When the police actually manage to rescue minor girls, there is a problem. Here there is no ambiguity in the law. The girls cannot be released and have to be sent to a protective home. States such as Maharashtra have brought in some reform in the system and ensured that these girls are not sent to the same institutions as the older women. But the authorities cannot guarantee that the girls are returned safely to their homes. Often the girls are not wanted back. Thus, an institution that can take them in has to be located in their home State or country. At other times, the girls are afraid to return and run away, or are abducted from the protective homes. Most often, brothel owners pose as relatives of the girls and get them released on the pretext of taking them back home, only to send them back into the trade. There are few success stories of girls being genuinely "rescued".

Rehabilitating those who have been rescued is also not easy, say representatives of State agencies and NGOs. A visit to a centre attempting rehabilitation reveals the extent of the challenge. A group of women, many of them young, are sitting at sewing machines learning to make pouches. One of them, a young Bengali woman, agrees to talk on condition that no questions are asked about her past. She says she wants to learn to sew well, and ultimately become a social worker. Yet, the social worker who helps in the process of rehabilitation admits that it is an uphill task. Society does not accept these women even if they want to make a change. As a result, many organisations find that 80 per cent of their time is spent in counselling and only 20 per cent in teaching the women a trade. Finding a skill that will ensure that they can actually earn a reasonable living is also difficult. As a result, admit many social workers, the girls get drawn back into the trade.

With child trafficking attracting international attention, NGOs hope there will be some decline in the trade. But the more realistic say there is no visible decline. "I do not accept that the numbers of Nepali-speaking girls coming in have decreased," says Balkrishna Acharya of the Mumbai branch of Maiti (Nepal). "The girls have moved into other centres such as Surat, Pune, Navi Mumbai and Bhiwandi."

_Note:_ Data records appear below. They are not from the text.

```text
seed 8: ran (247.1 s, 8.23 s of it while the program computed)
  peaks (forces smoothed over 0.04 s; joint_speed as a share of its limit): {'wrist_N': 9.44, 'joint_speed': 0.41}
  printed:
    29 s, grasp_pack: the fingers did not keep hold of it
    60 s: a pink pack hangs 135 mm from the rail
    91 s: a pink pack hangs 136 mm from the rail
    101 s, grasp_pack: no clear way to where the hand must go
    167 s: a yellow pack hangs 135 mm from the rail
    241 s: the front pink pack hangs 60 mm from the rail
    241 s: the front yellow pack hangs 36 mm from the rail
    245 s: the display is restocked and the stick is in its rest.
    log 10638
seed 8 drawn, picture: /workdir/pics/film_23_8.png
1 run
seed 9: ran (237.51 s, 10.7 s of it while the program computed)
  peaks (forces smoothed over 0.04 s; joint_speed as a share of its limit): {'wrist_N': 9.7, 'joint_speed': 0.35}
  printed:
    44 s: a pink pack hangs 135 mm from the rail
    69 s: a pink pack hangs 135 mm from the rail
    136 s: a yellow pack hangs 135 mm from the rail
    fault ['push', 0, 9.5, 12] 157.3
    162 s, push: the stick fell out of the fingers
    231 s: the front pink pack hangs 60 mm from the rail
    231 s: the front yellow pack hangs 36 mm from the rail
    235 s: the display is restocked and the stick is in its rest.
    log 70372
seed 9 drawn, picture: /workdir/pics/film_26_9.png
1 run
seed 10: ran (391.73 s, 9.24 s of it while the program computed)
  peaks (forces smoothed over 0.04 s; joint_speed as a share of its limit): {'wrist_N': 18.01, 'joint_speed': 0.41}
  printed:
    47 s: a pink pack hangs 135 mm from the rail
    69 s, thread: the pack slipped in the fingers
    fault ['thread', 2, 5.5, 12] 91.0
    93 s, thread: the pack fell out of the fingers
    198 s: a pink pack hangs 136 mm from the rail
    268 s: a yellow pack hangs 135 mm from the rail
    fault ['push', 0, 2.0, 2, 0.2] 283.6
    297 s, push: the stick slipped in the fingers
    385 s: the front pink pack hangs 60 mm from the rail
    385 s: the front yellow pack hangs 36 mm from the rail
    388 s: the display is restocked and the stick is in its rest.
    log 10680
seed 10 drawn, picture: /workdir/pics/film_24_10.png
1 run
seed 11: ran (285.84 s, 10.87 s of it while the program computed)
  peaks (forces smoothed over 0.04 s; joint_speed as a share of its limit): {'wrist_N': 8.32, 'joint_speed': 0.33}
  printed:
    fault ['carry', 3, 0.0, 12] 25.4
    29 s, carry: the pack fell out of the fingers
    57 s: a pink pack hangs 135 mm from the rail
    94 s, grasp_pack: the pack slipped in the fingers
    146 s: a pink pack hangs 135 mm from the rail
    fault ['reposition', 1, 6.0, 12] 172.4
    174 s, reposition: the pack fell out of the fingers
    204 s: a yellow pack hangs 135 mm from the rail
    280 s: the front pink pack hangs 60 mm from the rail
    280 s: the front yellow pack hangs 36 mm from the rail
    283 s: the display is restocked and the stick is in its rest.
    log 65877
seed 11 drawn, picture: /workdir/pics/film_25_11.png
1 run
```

The business of this form of sexual exploitation is lucrative and deeply entrenched. The profits are enormous and impossible to quantify, and the risks few given the laxity of law enforcement in this country. Occasional raids on brothels or interventions by a few well-intentioned NGOs, or even media attention makes little lasting difference. For this attention is being focussed at the end of the chain of exploitation, on the woman who is being exploited.

The task of ensuring that these young children are not sold into the trade, and dealing with the poverty that compels families to resort to such a sale, is the much tougher challenge that countries such as Nepal and Bangladesh from where the children are sent, and countries such as India, as the receiving point, have to tackle.